As for the rest? Lively is hardly the word most frequently used to describe it.

Reshuffles are meat and drink to the political journalist. Great forests are routinely wasted on speculation about who is on their way up or down the ladder.

Yet, for the most part, as one Tory insider observed last night, they have little or no impact on the public at large. Recalling John Major's repeated attempts to relaunch his beleaguered government, all to no avail, he plainly felt for Mr Hague's added problem in conveying the importance of it all from the depleted ranks of the Opposition benches.

Mr Hague's problems were compounded by the fact that his re-ordering of the Conservative cast came as the nation was reeling from the news that the Spice Girls had effected a reshuffle of their own, and that Glenn Hoddle's final selection meant Gazza would be home even earlier than might have been expected.

On a more serious level, the immediate potential importance of it all had to be set against the polling evidence which shows Labour with a still-commanding 30-point lead, and Mr Blair more popular than Mr Hague even among Tory voters.

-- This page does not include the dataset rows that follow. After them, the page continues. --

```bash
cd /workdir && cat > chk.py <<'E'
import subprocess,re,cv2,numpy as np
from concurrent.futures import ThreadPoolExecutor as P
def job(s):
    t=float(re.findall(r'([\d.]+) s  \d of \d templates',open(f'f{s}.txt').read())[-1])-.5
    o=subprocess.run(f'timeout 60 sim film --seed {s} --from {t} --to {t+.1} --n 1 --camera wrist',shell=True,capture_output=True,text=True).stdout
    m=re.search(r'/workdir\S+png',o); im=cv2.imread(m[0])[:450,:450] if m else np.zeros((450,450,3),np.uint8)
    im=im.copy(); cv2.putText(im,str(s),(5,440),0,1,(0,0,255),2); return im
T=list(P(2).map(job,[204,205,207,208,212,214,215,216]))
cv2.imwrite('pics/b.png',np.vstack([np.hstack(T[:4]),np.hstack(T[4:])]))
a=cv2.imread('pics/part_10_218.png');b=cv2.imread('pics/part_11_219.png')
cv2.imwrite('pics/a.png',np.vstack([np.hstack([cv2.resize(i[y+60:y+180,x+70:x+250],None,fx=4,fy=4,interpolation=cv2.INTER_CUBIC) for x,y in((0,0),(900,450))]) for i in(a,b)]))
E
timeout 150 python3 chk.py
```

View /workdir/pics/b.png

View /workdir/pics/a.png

Yet it is, of course, important - not least because of Mr Blair's commanding position in parliament and the country, and the need for an effective opposition to a disturbingly powerful and, some think, already very arrogant executive. It is also critically important if Tory Party morale is to be revived. There is no doubt that Conservative supporters in the country desperately want to see their spokesmen holding the government to account. There will be general relief that people like Sir Brian Mawhinney and Stephen Dorrell - hangovers from the last government without incentive because they were never going to be in the next - have finally vacated the stage.

True, Mr Howard remains an unhappy reminder of times past. But Mr Hague has had to construct his team from a much-reduced pool of talent. And some of his appointments should prove highly effective over time. Certainly, Francis Maude should be capable of providing a decent opposition to Chancellor Brown.

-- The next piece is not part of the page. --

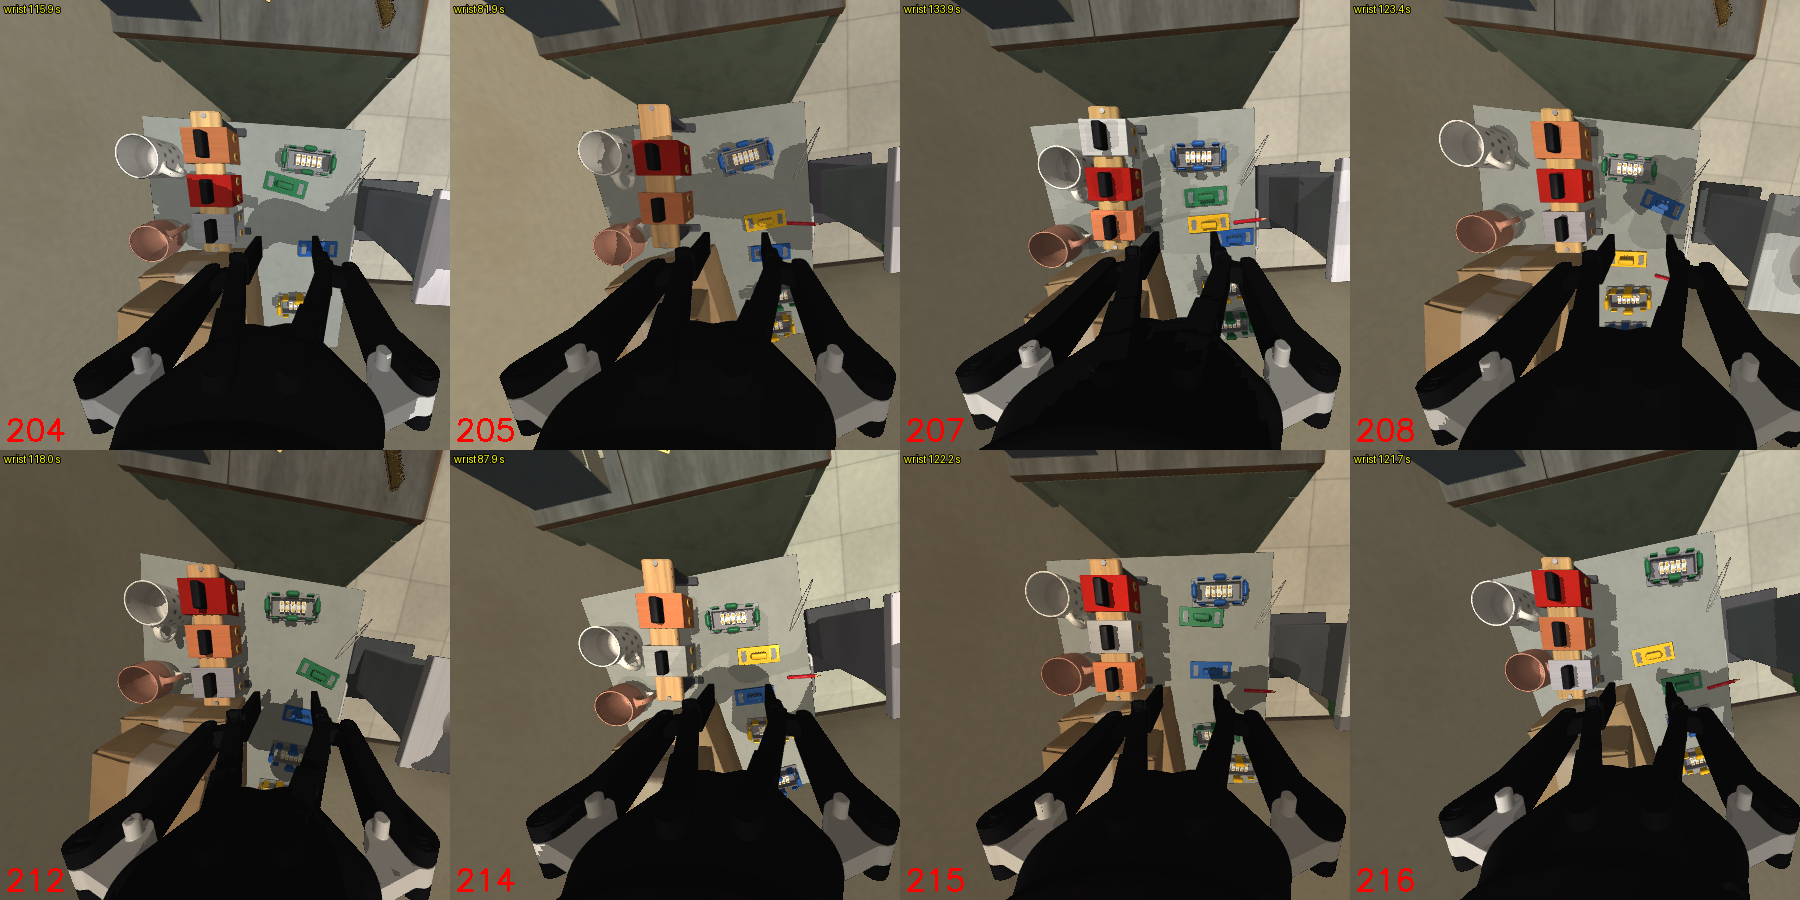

Peter Lilley will fare better as a policy wonk, in the Rab Butler post-1945 role. Michael Ancram, a good performer with a good feel for the party and its instincts, is remembered as the last successful Scottish chairman before the great decline which coincided with the Thatcher ascendancy. Theirs is now the task of preparing the Tories for the next general election. They know the British public is nowhere yet near the point of forgiveness. They will have to rely on the old Tory virtue of patience and Macmillan's famous dictum: events.

But Mr Hague will be hoping they discover Macmillan's exhortation, too, that Opposition is to be enjoyed - and with beneficial spin-offs for his leadership. For if the local elections last month confirmed that May 1997 was rock-bottom, they also spelt out that only a sharp improvement in next year's European contest will remove the question-mark over Mr Hague's tenure. If it fails to materialise, Michael Portillo will be thankful that his leader found no role for him this week.